Identifying where threatened species survive best is of interest to ecologists and to conservation agencies wishing to prioritise limited resources available for habitat protection and management (e.g. Araújo & Williams, 2000; Araújo et al., 2002; Cabeza & Moilanen, 2003; Cabeza et al., 2004; Moilanen et al., 2005). The traditional view is that populations are likely to be most persistent in central parts of geographical ranges, where species tend to be relatively widespread (and often abundant) and least susceptible to environmental and demographic stochasticity (e.g. Brown, 1984; Thomas et al., 1994; Bourn & Thomas, 2002). It is assumed that relatively high population densities and high frequencies of populations within central areas make it unlikely than any single event (including loss of a given proportion of the habitat) will drive all populations extinct simultaneously. Thus, populations and metapopulations in central areas are predicted to be more persistent.

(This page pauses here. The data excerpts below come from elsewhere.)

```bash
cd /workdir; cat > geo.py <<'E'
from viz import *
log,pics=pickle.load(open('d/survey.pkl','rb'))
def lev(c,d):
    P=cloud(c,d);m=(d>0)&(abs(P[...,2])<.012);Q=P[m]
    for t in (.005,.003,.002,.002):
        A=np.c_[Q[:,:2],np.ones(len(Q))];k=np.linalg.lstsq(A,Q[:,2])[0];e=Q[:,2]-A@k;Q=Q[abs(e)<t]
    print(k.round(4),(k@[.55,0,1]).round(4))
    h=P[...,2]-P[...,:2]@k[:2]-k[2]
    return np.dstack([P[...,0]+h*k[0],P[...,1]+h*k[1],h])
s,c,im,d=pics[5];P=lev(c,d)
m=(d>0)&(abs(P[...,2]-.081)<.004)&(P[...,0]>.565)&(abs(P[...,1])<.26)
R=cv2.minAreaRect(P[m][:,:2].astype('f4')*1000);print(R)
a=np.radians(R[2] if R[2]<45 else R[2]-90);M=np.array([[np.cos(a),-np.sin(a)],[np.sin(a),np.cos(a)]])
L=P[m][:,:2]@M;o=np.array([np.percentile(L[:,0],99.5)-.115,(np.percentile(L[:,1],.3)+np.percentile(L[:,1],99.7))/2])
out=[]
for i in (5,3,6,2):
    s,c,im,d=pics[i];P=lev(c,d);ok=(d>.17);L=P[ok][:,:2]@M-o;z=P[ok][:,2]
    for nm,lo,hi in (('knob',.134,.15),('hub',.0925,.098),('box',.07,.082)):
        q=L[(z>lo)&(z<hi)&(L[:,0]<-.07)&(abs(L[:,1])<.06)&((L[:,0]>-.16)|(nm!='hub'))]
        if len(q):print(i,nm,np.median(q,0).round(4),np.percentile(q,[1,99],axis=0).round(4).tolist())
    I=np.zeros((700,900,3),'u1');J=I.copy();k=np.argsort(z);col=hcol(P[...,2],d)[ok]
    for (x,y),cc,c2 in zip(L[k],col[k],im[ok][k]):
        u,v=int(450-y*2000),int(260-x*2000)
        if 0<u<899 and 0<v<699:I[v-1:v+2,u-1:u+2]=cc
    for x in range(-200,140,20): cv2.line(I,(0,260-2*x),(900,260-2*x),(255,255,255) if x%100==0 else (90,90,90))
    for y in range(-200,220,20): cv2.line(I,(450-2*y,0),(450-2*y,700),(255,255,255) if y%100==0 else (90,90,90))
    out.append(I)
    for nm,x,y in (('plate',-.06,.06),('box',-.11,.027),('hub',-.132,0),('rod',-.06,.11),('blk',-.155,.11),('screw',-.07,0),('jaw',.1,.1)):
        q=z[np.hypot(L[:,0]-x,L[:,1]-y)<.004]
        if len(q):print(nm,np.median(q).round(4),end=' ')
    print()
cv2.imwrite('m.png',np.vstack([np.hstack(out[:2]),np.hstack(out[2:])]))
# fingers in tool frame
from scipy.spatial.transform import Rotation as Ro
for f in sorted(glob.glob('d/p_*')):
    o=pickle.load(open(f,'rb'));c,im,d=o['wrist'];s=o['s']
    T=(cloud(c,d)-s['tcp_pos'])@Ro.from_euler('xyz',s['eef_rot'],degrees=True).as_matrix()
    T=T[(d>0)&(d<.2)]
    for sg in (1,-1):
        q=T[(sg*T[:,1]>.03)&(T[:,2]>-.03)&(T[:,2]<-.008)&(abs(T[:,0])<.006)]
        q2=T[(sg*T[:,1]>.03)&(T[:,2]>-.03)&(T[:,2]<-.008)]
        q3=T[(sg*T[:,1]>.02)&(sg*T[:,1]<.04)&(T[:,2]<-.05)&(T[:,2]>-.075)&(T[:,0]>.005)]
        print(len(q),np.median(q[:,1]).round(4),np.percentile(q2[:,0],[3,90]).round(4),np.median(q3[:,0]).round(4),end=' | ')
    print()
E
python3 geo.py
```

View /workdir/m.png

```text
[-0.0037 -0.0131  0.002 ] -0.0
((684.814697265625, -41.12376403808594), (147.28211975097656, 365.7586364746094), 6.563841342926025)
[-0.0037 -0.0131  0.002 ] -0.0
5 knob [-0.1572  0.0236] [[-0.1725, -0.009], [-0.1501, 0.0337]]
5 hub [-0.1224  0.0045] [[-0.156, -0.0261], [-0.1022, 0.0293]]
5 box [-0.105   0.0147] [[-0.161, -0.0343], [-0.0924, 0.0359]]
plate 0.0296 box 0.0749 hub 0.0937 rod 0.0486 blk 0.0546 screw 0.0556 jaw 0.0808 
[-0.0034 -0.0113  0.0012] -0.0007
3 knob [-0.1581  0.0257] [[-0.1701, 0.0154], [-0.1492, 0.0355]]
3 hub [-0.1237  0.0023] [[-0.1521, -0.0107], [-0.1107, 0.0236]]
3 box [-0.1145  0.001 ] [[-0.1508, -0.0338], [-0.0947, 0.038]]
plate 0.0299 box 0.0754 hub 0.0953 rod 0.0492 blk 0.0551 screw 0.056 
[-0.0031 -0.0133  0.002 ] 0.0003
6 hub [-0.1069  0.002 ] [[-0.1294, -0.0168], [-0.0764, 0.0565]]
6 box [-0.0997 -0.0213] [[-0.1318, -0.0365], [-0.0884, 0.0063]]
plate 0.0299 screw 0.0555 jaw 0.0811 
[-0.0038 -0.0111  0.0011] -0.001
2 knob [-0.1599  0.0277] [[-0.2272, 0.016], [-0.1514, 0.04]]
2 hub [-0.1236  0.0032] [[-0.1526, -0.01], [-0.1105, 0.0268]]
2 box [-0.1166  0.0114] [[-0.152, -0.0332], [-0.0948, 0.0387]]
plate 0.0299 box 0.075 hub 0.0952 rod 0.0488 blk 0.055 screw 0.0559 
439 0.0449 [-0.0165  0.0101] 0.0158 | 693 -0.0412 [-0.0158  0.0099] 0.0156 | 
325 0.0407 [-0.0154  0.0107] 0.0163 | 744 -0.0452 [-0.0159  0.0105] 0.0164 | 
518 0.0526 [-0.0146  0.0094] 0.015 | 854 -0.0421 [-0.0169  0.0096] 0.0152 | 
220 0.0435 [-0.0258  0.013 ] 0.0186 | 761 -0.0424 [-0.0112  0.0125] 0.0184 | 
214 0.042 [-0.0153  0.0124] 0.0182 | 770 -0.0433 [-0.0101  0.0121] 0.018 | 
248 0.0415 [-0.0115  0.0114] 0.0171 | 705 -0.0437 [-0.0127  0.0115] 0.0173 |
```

Some aspects of this hypothesis relate directly to the effects of position in the geographical range (e.g. environmental stochasticity may have greatest impact when a population is already close to its environmental limits; Thomas et al., 1994) and others to the degree to which populations are concentrated in central parts of the geographical distribution (e.g. clusters of large populations have a low extinction risk). For clarity, in this paper, we refer to ‘central’ and ‘peripheral, edge or boundary’ to denote location within a species’ geographical distribution. We refer to ‘core’ and ‘marginal’ areas to describe variation in levels of population concentration.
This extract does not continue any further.